A group of volunteers, belonging to the International Committee of the Red Cross (ICRC) were attacked Wednesday while carrying supplies to areas hit by deadly snowstorms in the northern Afghan province of Jawzjan. Six helpers were killed, and another two are missing. ICRC spokesperson Thomas Glass stated that the organization does not know who is responsible for the attack; however, Jawzjan’s governor informed Reuters news agency that the aid workers were attacked by fighters of the Islamic State of Iraq and the Levant (ISIL). A search operation is underway to locate the two missing aid workers.
The attack has rocked the international humanitarian aid community. Médecins Sans Frontières/Doctors Without Borders (MSF) International President Joanne Liu spoke out on the attack – “we find ourselves in a state of shock and disbelief at this assault on the very essence of humanitarian action.” She adds, “we stand in solidarity and in mourning with our colleagues and friends at the ICRC.” The organization has halted their activities in the country following the attack. The group’s global operations head, Dominik Stillhart, issued the following statement: “we need to understand … exactly [what] happened before we can hopefully resume our operations.”

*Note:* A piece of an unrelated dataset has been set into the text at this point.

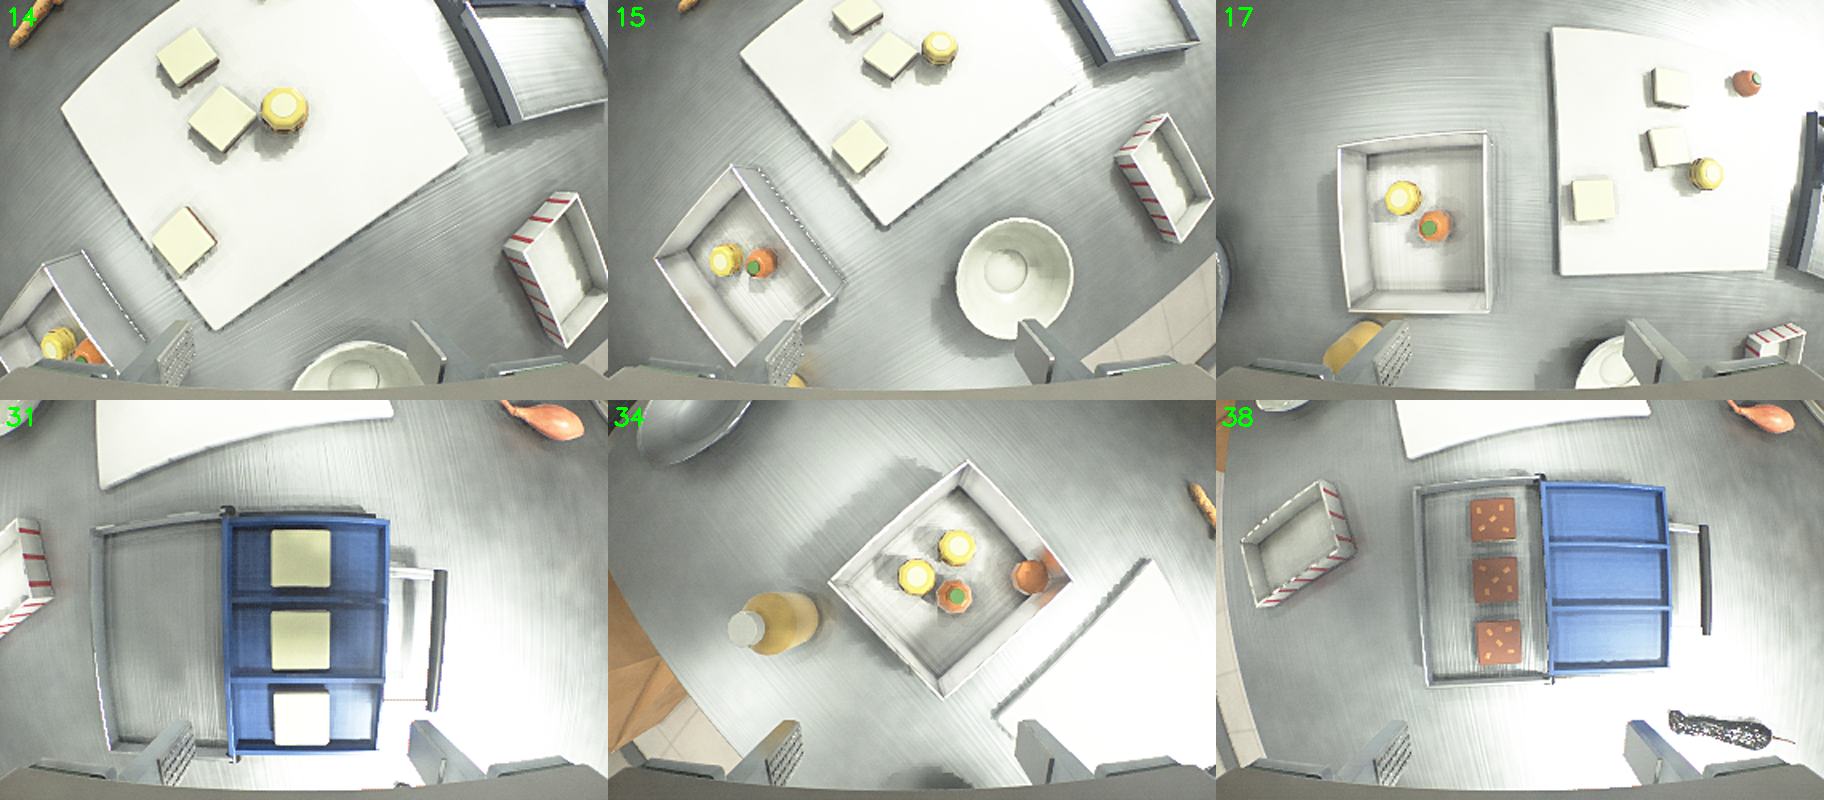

Aid workers in war-torn Afghanistan have come under increasing attacks in recent years. In April 2015, five Afghan workers from Save the Children charity were killed after their abduction in the southern province of Uruzgan – this attack follows the release of a Spanish ICRC employee, who was kidnapped by unidentified assailants in the country’s northern region. However, insurgents are not the only ones responsible for attacks on aid workers in Afghanistan. In October of 2016, US air strikes on a civilian hospital run by MSF killed 42. The attack was dismissed of being a war crime.
Following over 30 years of war, many Afghanis still rely heavily on humanitarian assistance, which includes the basics they need in order to survive. Furthermore, the attacks are only adding to the difficulties faced by these organizations in trying to reach those in dire need. This case calls into question the scope of the international humanitarian law and the necessary protection provisions for its vulnerable aid workers. While many call for greater security measures, others remain acutely aware of the message, intended or not, that heavily militarized humanitarian aid operations will send. Even though dialogue was pursued in the past (with positive outcomes) – the presence of ISIL in northern Afghanistan and the current surge of violence has further destabilized an already tumultuous region.